Given an m x n integer matrix matrix, if an element is 0, set its entire row and column to 0’s, and return the matrix.

You must do it in place.

Example 1:

Input: matrix = [[1,1,1],[1,0,1],[1,1,1]]

Output: [[1,0,1],[0,0,0],[1,0,1]]

Example 2:

Input: matrix = [[0,1,2,0],[3,4,5,2],[1,3,1,5]]

Output: [[0,0,0,0],[0,4,5,0],[0,3,1,0]]

Constraints:

m == matrix.length
n == matrix[0].length
1 <= m, n <= 200
-2³¹ <= matrix[i][j] <= 2³¹ - 1

Follow up:

A straightforward solution using O(mn) space is probably a bad idea.
A simple improvement uses O(m + n) space, but still not the best solution.
Could you devise a constant space solution?

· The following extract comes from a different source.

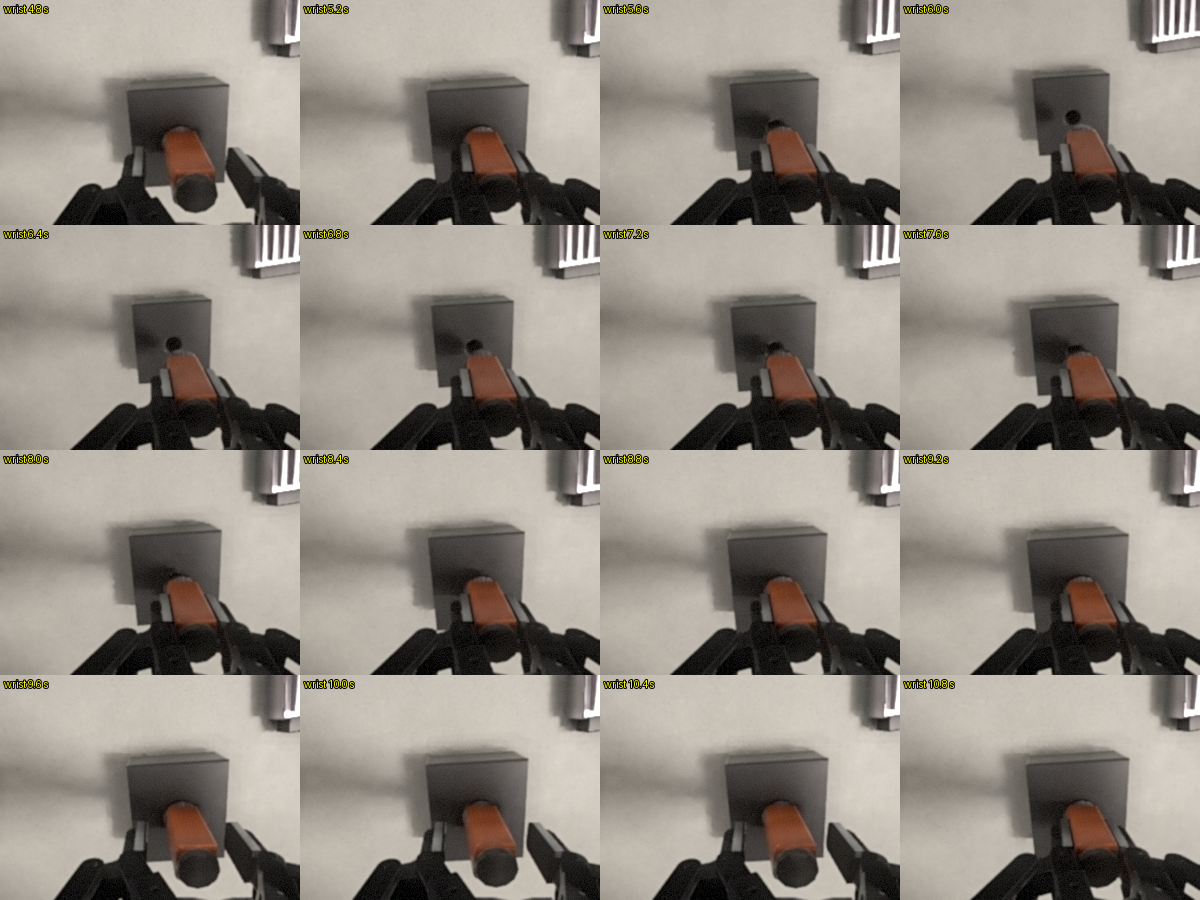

To solve this task using Python with a Solution class, you can follow these steps:

Define a class named Solution.
Inside the class, define a method named setZeroes that takes matrix as an input parameter.
Implement the logic to set entire rows and columns to zeros if any element in the row or column is zero.
Use two boolean arrays rows and cols to keep track of which rows and columns need to be zeroed out.
Iterate through the matrix and update the corresponding elements in the rows and cols arrays if any zero is encountered.
Iterate through the matrix again and set the entire row to zeros if the corresponding rows[i] is True, and set the entire column to zeros if the corresponding cols[j] is True.

Here’s the implementation:

class Solution:
    def setZeroes(self, matrix):
        """
        Do not return anything, modify matrix in-place instead.
        """
        m, n = len(matrix), len(matrix[0])
        rows, cols = [False] * m, [False] * n
        
        # Mark which rows and columns contain zeros
        for i in range(m):
            for j in range(n):
                if matrix[i][j] == 0:
                    rows[i] = True
                    cols[j] = True
        
        # Set entire rows and columns to zeros
        for i in range(m):
            for j in range(n):
                if rows[i] or cols[j]:
                    matrix[i][j] = 0

# Example usage:
solution = Solution()
matrix1 = \[\[1,1,1],[1,0,1],[1,1,1]]
solution.setZeroes(matrix1)
print(matrix1)  # Output: [[1,0,1],[0,0,0],[1,0,1]] 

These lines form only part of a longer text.